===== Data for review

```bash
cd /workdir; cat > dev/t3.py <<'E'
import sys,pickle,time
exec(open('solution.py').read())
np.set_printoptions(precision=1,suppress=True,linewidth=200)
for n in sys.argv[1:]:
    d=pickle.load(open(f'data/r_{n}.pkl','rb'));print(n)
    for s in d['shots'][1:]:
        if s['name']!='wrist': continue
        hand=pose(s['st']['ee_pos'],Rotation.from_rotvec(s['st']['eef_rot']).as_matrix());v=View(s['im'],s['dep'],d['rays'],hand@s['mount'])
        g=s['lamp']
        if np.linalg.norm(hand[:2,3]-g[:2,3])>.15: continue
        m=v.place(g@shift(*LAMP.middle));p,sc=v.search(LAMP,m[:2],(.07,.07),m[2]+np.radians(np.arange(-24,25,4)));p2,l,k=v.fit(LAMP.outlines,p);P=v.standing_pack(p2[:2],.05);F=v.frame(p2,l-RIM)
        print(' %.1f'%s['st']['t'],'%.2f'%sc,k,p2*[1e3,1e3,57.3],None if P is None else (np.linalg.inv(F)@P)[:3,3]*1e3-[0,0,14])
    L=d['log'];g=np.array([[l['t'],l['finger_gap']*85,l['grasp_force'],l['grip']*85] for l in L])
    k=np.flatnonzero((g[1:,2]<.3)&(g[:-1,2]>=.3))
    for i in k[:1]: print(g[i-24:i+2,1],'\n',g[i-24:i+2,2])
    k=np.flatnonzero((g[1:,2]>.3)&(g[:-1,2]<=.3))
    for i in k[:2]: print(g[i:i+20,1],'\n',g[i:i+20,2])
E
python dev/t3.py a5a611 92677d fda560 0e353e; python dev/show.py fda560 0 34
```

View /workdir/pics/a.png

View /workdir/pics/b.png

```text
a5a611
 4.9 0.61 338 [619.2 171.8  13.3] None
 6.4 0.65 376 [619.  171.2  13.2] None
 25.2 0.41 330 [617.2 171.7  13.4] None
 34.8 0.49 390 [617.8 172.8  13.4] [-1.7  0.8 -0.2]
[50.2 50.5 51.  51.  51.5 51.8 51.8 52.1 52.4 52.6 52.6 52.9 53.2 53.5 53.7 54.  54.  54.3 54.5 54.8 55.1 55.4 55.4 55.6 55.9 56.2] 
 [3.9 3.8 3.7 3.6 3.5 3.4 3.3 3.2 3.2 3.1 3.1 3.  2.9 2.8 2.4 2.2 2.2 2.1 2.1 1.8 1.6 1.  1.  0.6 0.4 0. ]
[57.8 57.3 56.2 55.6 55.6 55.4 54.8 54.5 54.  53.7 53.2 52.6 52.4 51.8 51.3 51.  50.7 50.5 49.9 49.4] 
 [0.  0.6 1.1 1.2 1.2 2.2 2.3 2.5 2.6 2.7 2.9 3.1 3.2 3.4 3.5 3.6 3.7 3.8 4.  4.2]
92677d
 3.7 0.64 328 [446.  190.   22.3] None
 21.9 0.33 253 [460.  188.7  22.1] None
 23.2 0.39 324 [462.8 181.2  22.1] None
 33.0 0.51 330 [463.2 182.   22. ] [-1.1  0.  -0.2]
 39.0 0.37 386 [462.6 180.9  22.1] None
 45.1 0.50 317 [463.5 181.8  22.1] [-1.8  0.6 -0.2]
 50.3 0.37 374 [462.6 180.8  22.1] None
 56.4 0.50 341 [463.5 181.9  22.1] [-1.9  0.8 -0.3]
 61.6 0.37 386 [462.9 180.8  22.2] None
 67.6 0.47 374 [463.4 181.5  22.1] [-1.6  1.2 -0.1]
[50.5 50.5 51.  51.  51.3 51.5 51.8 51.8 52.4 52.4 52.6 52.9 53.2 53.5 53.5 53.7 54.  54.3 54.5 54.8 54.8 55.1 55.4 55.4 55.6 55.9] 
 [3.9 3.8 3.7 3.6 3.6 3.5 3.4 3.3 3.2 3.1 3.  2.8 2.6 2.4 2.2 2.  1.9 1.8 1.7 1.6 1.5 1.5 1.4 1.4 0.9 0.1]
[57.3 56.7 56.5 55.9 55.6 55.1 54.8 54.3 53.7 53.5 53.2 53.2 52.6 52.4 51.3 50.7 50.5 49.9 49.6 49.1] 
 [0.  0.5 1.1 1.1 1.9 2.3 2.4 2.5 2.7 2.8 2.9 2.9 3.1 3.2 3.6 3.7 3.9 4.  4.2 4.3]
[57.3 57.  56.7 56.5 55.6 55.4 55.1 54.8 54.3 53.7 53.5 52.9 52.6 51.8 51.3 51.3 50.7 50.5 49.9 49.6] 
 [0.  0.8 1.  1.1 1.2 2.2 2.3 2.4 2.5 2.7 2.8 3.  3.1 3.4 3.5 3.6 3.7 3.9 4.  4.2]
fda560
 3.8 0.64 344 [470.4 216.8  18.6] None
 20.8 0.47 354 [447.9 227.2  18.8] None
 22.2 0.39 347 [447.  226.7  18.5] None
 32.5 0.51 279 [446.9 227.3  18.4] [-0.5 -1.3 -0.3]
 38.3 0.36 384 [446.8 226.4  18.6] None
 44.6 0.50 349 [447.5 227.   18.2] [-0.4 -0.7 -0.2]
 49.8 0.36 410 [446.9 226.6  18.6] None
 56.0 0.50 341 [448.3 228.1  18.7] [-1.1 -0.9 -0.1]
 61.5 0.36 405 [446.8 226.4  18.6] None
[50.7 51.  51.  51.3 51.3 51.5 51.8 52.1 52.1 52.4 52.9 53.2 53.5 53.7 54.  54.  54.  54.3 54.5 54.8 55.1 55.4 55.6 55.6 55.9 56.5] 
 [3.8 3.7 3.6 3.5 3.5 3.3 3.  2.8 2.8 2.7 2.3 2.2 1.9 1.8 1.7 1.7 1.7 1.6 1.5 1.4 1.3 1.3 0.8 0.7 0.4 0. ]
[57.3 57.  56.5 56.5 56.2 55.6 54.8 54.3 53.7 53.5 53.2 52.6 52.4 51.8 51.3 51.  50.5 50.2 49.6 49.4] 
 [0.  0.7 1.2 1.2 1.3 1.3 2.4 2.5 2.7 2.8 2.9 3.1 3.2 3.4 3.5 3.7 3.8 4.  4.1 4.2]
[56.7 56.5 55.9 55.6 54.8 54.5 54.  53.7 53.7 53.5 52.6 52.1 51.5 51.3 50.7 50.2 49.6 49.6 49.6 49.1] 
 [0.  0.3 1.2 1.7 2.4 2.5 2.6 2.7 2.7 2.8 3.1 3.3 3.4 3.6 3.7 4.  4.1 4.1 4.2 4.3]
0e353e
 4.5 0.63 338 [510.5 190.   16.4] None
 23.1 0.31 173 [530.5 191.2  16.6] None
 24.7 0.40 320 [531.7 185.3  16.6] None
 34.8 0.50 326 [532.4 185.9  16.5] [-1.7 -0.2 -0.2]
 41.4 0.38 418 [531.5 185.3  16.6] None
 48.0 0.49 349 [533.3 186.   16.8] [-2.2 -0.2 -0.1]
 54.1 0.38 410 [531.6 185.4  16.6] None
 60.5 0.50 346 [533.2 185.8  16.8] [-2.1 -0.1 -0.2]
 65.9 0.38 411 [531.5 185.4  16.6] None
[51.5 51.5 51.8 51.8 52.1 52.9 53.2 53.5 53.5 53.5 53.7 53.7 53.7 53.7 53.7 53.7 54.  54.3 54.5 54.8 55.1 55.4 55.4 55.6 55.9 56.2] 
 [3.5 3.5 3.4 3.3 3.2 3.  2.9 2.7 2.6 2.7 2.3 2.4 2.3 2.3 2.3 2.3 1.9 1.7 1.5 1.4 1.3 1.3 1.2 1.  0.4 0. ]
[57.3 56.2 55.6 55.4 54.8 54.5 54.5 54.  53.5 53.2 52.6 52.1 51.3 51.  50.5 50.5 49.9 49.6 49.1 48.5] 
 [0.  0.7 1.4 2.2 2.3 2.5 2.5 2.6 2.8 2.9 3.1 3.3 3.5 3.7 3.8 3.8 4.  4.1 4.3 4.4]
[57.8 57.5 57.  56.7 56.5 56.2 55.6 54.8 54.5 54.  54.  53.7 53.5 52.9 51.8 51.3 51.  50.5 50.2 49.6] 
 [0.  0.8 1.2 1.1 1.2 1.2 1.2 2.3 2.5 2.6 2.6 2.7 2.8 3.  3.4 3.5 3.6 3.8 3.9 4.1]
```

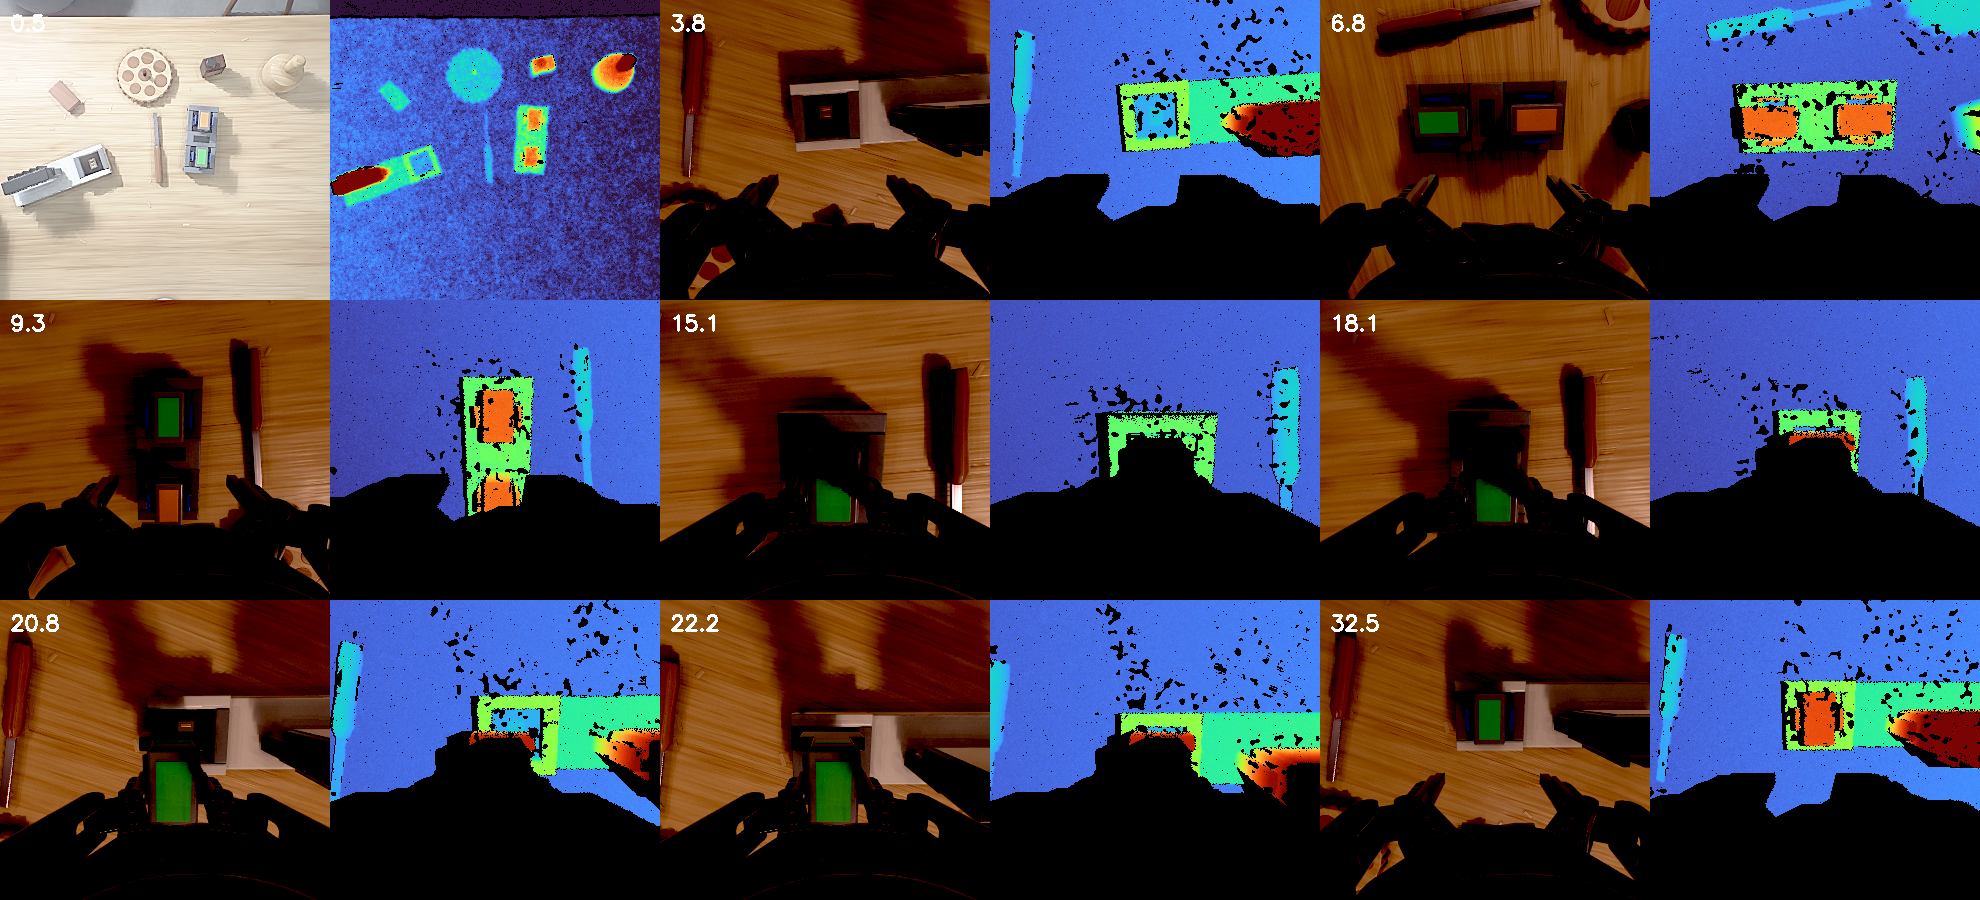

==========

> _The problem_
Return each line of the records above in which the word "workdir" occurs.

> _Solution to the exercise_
cd /workdir; cat > dev/t3.py <<'E'
View /workdir/pics/a.png
View /workdir/pics/b.png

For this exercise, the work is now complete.